Question
RPC Creative Works is evaluating a potential lease agreement for a printing machine that costs $100,000.00. This machine would be able to reduce production cost
RPC Creative Works is evaluating a potential lease agreement for a printing machine that costs $100,000.00. This machine would be able to reduce production cost in printing of buntings and other outdoor promotional items by 25%.
The leasing proposal calls for four annual payments of $30,000.00 to be made at the beginning of the year. The lessor will assume all costs pertaining to maintenance and insurance should RPC opt for the leasing arrangement. RPC intends to exercise the option to purchase the asset at the end of lease contract for $5.000.00.
RPC is also considering purchasing the machine by utilizing the standby credit facility made available to them by their banker, should the company decide to buy the asset rather than lease it. For machinery purchase, RPCs banker is offering a 4-year term loan financing at 10% interest on a yearly reducing balance. Instalment payments are to be made annually.
If RPC buys the machine, it will have to purchase a maintenance contract that costs $5,000.00 a year, payable at the end of each year, with the machine supplier.
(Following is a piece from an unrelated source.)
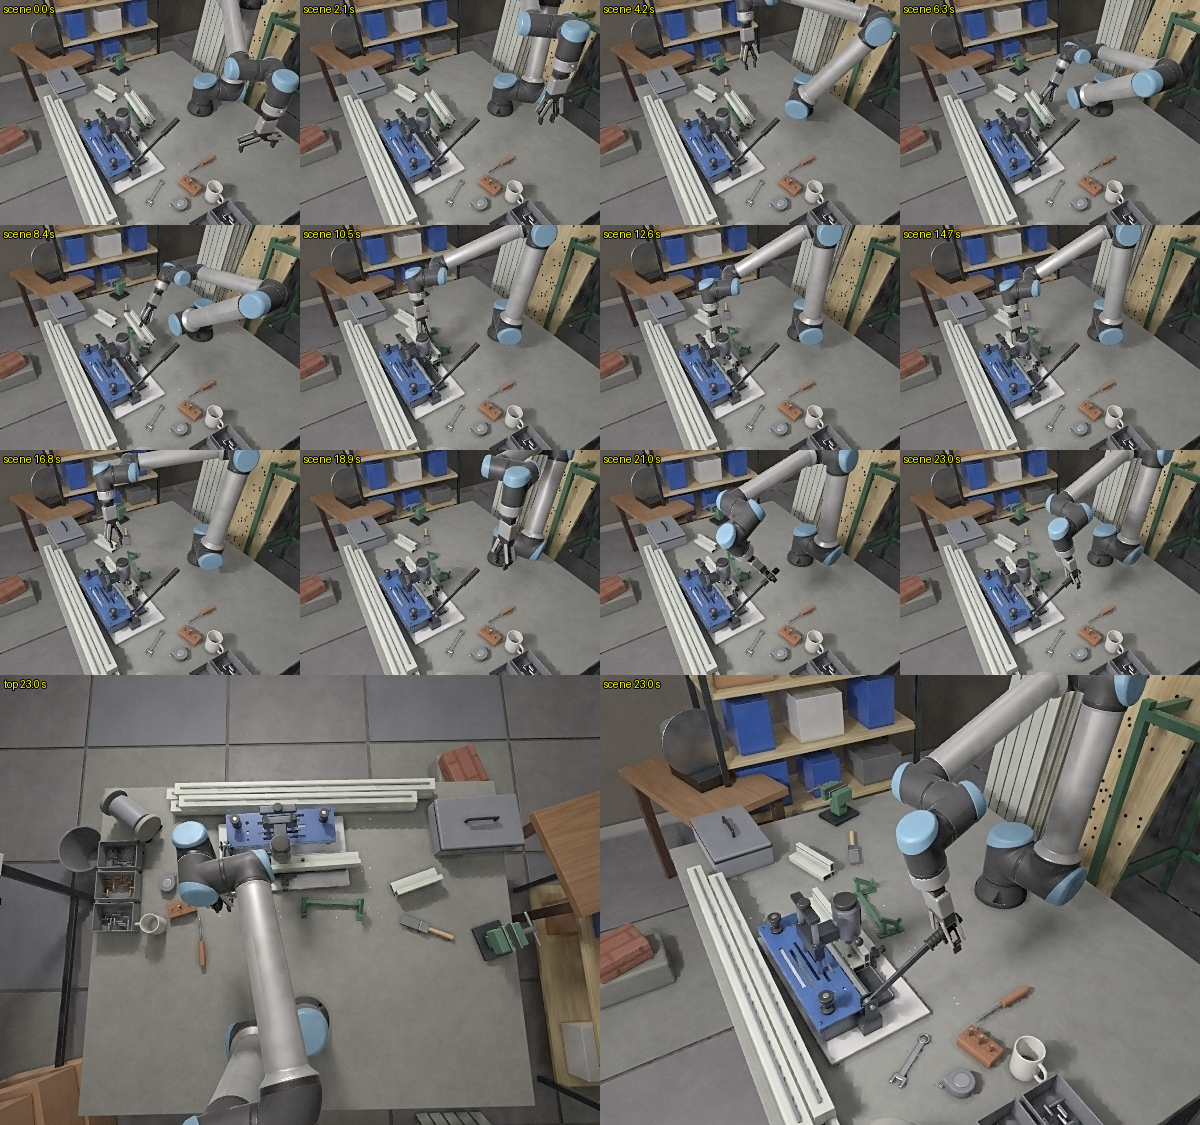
RPC would also have to purchase an insurance policy for the new machine. Its insurance broker provided the following information on the insurance coverage:
Annual premium is based on the rate of 2% of the insured value.
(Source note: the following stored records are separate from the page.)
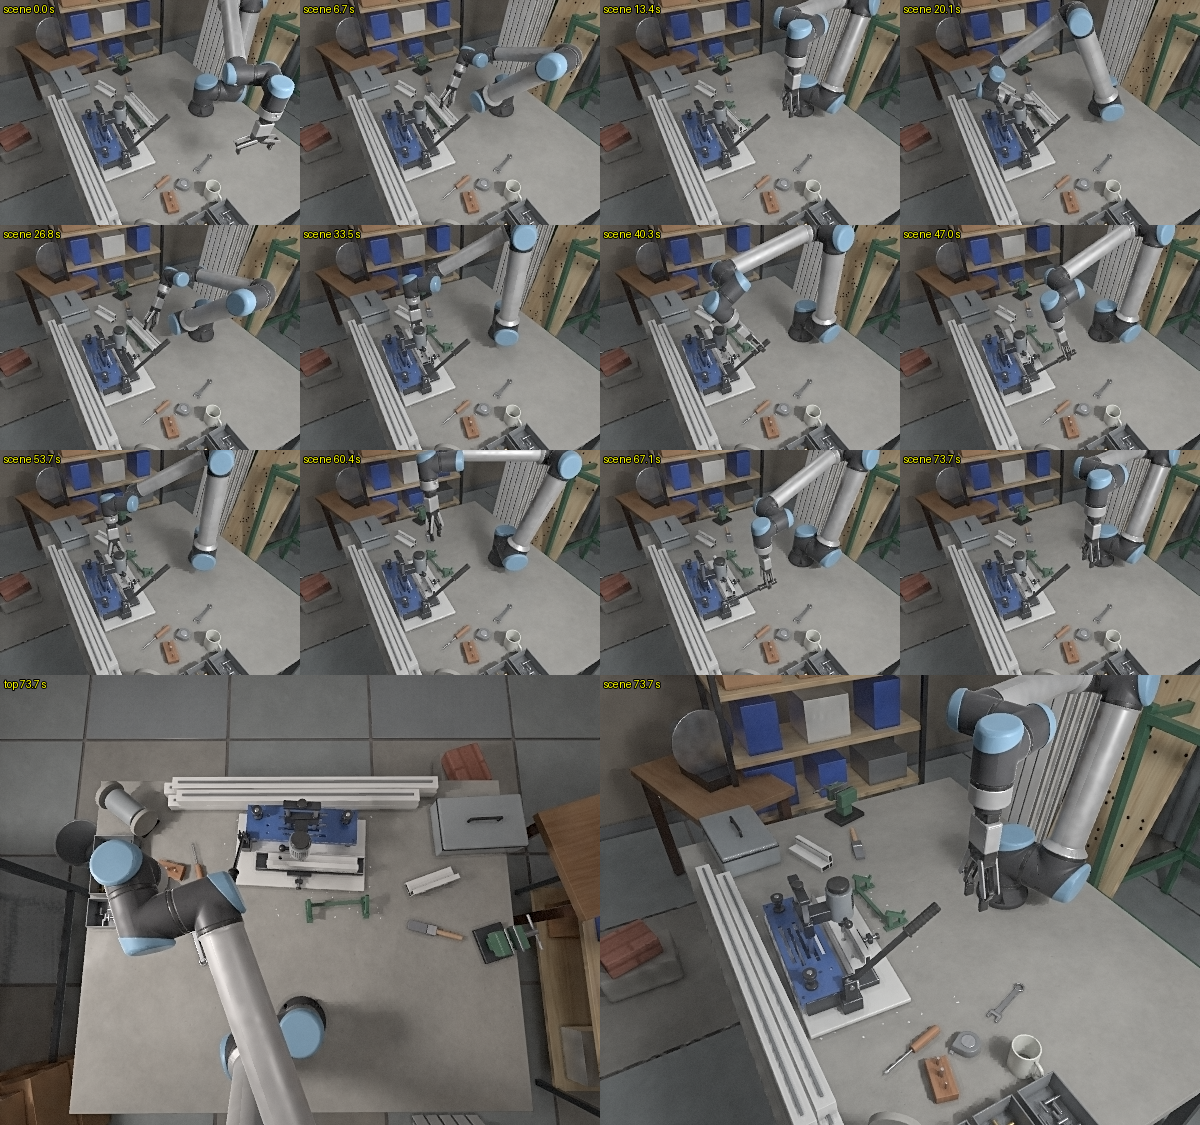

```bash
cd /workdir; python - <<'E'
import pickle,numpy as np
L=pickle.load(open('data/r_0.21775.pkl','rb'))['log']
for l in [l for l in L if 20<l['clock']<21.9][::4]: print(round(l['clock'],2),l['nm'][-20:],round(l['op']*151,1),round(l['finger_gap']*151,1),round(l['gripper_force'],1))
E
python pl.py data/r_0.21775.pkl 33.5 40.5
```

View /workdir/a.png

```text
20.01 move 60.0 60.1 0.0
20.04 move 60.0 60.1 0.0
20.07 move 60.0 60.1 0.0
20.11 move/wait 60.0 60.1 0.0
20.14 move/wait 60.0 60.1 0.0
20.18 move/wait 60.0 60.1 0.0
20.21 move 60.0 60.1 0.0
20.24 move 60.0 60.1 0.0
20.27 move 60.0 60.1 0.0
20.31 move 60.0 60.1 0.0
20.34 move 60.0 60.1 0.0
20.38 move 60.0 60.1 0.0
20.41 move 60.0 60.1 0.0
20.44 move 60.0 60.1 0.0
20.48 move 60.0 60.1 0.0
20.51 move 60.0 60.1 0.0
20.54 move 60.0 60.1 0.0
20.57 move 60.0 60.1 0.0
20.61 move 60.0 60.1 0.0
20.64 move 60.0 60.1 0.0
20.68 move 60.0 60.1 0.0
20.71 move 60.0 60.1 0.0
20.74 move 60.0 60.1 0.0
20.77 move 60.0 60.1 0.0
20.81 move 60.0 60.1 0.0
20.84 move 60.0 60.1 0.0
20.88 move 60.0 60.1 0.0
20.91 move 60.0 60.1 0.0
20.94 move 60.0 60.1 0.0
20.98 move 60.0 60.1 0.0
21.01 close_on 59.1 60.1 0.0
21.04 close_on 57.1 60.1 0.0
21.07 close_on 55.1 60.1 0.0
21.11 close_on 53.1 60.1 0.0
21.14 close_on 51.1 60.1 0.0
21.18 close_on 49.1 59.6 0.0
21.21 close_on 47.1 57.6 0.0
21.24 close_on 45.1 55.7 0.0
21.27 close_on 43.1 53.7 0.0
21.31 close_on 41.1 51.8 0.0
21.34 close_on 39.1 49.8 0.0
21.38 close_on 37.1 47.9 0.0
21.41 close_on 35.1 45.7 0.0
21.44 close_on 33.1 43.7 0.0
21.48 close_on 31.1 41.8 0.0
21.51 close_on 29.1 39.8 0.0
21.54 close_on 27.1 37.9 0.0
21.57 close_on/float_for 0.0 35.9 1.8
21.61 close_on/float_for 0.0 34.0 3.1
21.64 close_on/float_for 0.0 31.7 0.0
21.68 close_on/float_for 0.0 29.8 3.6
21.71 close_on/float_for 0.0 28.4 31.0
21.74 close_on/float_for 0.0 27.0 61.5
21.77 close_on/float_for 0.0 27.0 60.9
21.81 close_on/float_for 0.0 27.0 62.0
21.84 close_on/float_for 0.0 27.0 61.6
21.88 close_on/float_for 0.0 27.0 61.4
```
Annual premium is to be paid at the beginning of the year.
For determining the insured value, the market value of the machine is assumed to be the insured value. Best estimates for the machine market value, obtained from RPC panel of registered valuer are given below:
Year 2 =$75,000; Year 3 =$50,000; Year 4 =$20,000
The initial premium amount is based on the cost of the machine at time of purchase
This machine falls into the MACRS 3-year class, with its applicable MACRS depreciation rates of 33%, 45%, 15% and 7%. The applicable tax rate is 30 percent.
Should RPC lease or buy? Explain.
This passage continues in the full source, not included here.